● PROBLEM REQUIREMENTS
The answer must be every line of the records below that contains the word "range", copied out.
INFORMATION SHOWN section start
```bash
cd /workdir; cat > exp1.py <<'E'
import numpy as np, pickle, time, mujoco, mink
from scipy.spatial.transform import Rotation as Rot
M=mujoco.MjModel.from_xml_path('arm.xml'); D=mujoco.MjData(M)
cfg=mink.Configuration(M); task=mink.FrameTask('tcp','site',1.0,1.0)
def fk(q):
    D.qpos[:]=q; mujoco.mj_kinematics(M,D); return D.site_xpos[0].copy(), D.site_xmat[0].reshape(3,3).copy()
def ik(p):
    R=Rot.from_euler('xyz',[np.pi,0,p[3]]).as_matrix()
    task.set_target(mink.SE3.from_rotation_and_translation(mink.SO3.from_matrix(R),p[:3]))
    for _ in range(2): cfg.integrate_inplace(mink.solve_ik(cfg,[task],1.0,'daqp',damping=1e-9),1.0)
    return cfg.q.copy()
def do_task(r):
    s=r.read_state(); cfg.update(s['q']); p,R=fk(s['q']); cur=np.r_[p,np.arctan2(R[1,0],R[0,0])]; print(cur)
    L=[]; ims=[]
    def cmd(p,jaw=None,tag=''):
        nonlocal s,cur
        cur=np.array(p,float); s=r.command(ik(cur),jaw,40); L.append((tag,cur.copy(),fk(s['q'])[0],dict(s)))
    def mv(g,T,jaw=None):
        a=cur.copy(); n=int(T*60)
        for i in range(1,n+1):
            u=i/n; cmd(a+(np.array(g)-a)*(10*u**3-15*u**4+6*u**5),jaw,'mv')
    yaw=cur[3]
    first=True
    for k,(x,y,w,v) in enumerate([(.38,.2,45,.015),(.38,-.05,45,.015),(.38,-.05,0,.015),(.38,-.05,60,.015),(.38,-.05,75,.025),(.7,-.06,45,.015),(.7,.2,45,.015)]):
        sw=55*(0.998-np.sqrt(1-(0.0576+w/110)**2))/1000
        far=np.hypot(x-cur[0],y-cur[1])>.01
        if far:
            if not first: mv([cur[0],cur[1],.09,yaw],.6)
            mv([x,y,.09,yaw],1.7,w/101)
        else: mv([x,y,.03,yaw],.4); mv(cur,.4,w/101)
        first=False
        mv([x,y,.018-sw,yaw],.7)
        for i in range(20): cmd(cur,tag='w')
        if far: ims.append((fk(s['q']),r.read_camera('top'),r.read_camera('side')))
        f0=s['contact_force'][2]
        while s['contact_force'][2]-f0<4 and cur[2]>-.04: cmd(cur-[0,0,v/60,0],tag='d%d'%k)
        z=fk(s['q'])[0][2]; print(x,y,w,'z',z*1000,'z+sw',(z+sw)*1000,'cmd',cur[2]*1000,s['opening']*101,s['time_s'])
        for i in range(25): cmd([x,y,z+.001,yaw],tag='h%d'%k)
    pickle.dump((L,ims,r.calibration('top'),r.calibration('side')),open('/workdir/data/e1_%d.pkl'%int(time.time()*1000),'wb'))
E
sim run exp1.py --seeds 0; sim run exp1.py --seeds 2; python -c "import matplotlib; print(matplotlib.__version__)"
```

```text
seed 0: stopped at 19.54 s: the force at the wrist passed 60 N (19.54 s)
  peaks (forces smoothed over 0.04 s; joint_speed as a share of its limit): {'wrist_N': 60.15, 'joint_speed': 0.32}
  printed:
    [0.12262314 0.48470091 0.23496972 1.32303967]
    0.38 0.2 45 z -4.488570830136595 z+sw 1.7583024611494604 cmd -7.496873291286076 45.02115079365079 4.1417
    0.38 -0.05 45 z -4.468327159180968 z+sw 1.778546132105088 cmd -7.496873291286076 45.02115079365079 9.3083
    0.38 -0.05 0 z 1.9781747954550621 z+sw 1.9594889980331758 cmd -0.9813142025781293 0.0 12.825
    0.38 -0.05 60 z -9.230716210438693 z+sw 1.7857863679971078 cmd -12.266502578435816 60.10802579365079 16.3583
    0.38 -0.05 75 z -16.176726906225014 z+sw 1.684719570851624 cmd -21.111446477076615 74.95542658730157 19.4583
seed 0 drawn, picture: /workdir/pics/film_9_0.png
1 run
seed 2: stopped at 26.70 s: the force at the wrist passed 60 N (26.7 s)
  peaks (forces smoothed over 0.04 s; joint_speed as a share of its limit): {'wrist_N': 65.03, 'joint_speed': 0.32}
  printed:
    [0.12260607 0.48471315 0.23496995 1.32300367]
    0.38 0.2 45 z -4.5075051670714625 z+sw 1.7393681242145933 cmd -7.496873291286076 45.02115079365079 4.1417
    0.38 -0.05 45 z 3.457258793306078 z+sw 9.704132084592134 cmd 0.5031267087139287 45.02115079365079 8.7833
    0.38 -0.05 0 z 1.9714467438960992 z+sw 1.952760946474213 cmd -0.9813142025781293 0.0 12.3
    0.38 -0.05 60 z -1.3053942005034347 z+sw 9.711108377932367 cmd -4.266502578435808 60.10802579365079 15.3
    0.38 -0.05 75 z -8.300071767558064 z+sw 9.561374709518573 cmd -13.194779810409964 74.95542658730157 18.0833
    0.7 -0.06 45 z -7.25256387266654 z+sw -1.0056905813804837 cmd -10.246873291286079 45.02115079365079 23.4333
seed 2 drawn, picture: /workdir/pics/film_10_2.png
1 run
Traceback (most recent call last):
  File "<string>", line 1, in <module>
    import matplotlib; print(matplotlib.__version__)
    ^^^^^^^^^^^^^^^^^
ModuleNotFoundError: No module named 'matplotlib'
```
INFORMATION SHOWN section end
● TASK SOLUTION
    for _ in range(2): cfg.integrate_inplace(mink.solve_ik(cfg,[task],1.0,'daqp',damping=1e-9),1.0)
        for i in range(1,n+1):
        for i in range(20): cmd(cur,tag='w')
        for i in range(25): cmd([x,y,z+.001,yaw],tag='h%d'%k)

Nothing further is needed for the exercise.